Axios reported on January 30 that the New York Department of Financial Services (NYDFS) is looking into Gemini’s claims about being covered by the Federal Deposit Insurance Corporation (FDIC). Last year, Gemini was said to have regularly asserted that the assets of customers using its Earn product were secure because FDIC insured them.
Customers of Genesis’s defunct Gemini Earn platform are due a total of $765,9 million. Some of these customers allege that Gemini deceived them into thinking that their funds were protected by the FDIC when they were not.
Customers were misled
Gemini is accused of misleading customers by saying in emails that the Gemini Dollar (GUSD), its stablecoin, was backed by FDIC-insured bank deposits.

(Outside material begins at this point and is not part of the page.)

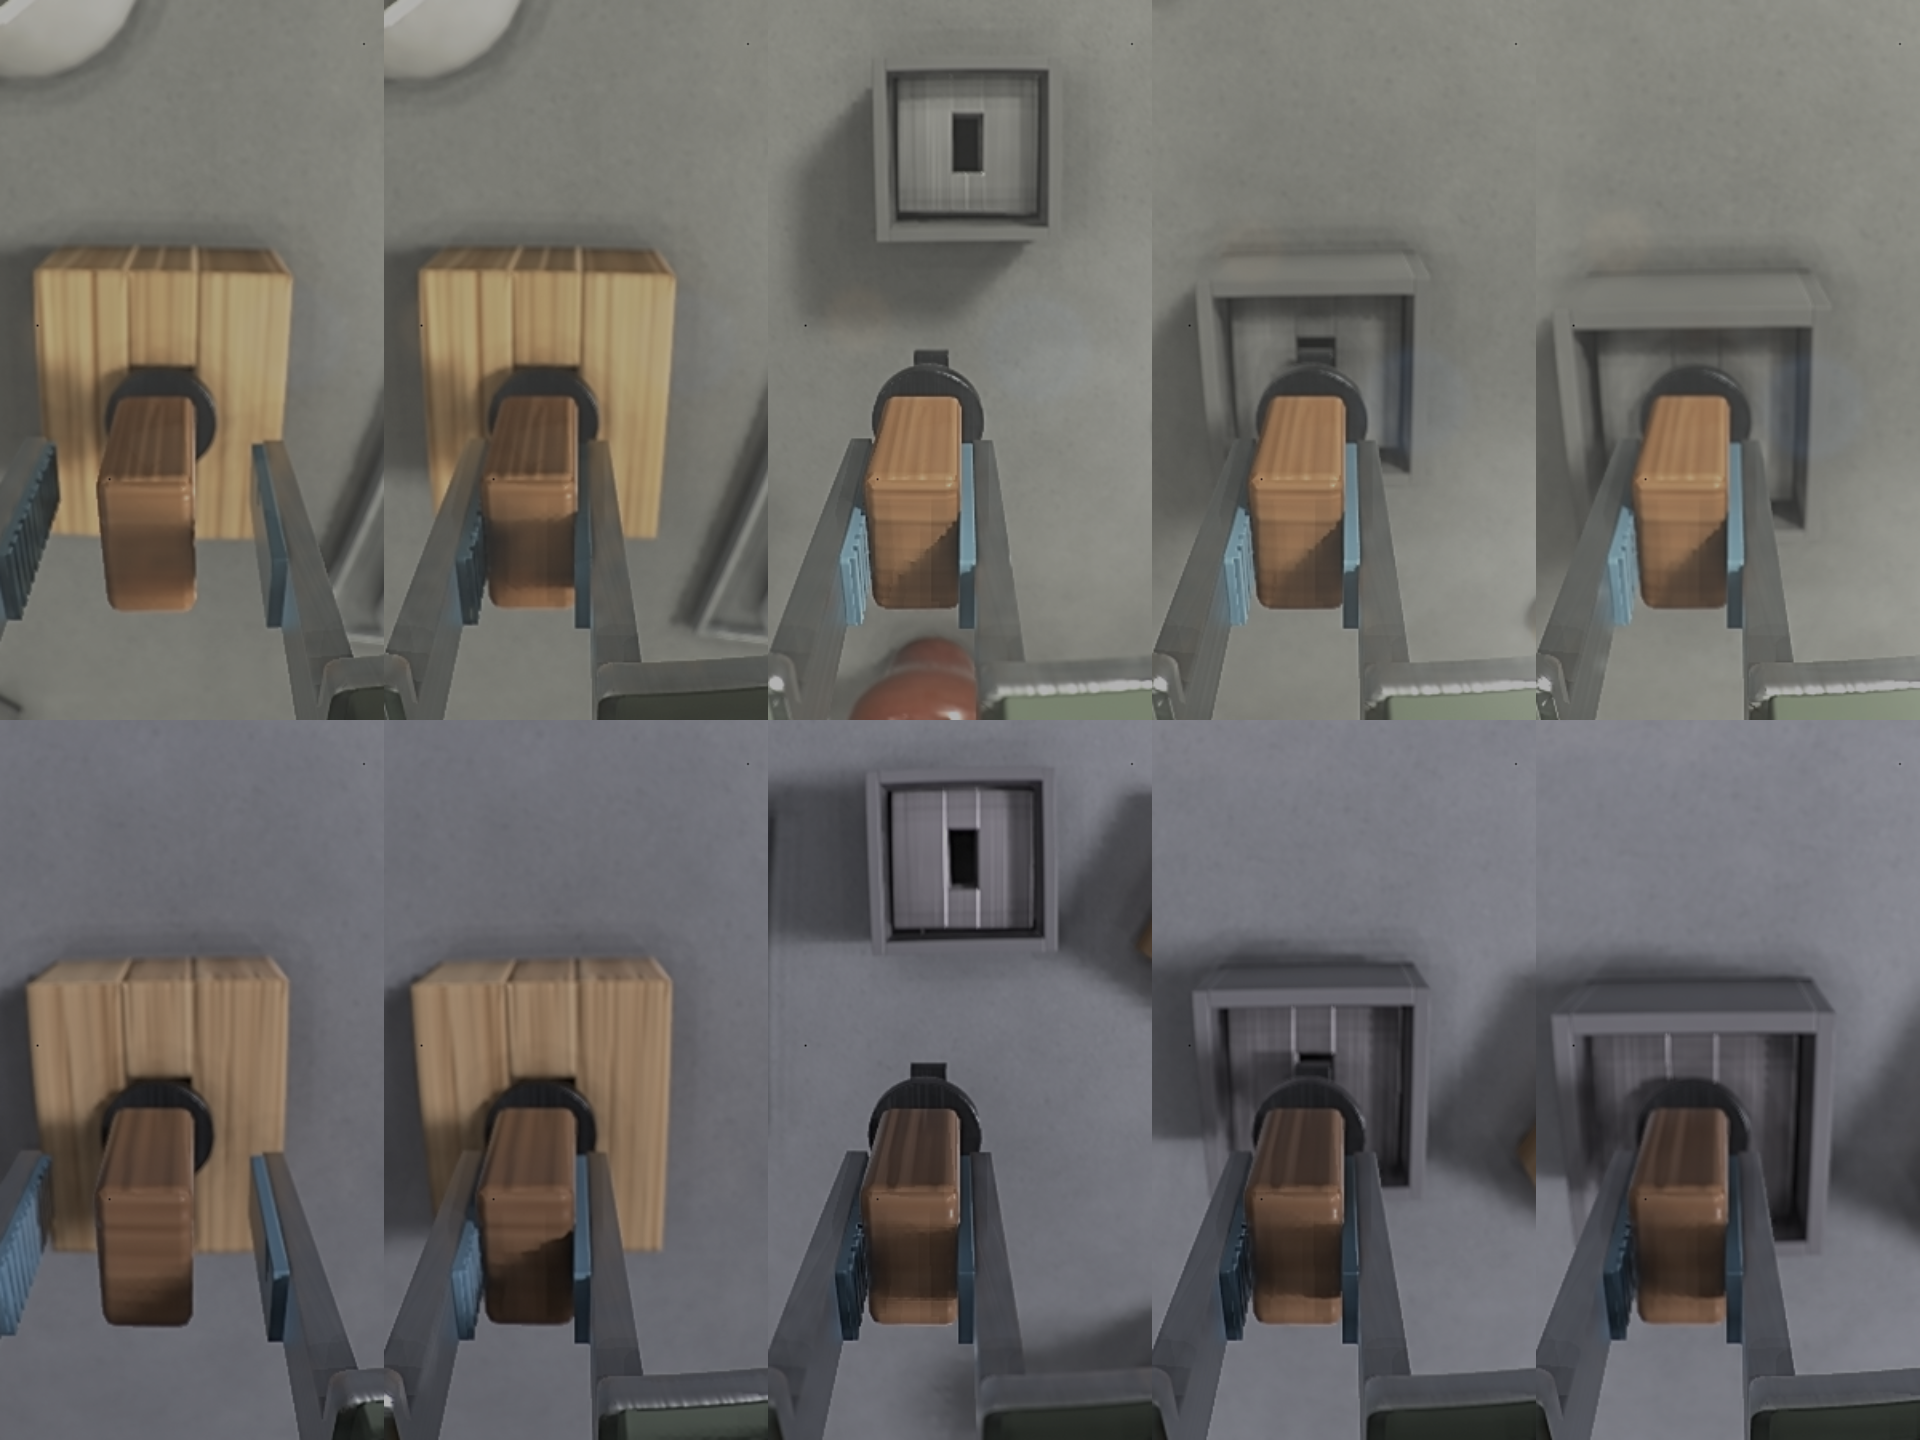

Users complained in the report that it was not evident from Gemini’s marketing and communications that its products, such as Earn, were not insured by the FDIC.
The report notes that while some customers found Gemini’s messages on FDIC coverage to be “pretty obviously misleading,” others believed that Gemini Earn was FDIC-insured. In an interview with Axios, Todd Phillips, a former senior attorney at the FDIC, said that while he thought Gemini’s emails about FDIC insurance were “skeezy,” he could not say whether or not they were unlawful. Companies cannot willfully misrepresent their FDIC coverage to customers without breaking federal law.
Gemini suspended Earn withdrawals in November 2022 as a result of the aftermath of the demise of competitor FTX. As a result, almost $900 million in funds were reportedly blocked on the service. Gemini attributed the suspension to a similar freeze at the now-defunct cryptocurrency lender Genesis, where Gemini had invested its clients’ assets.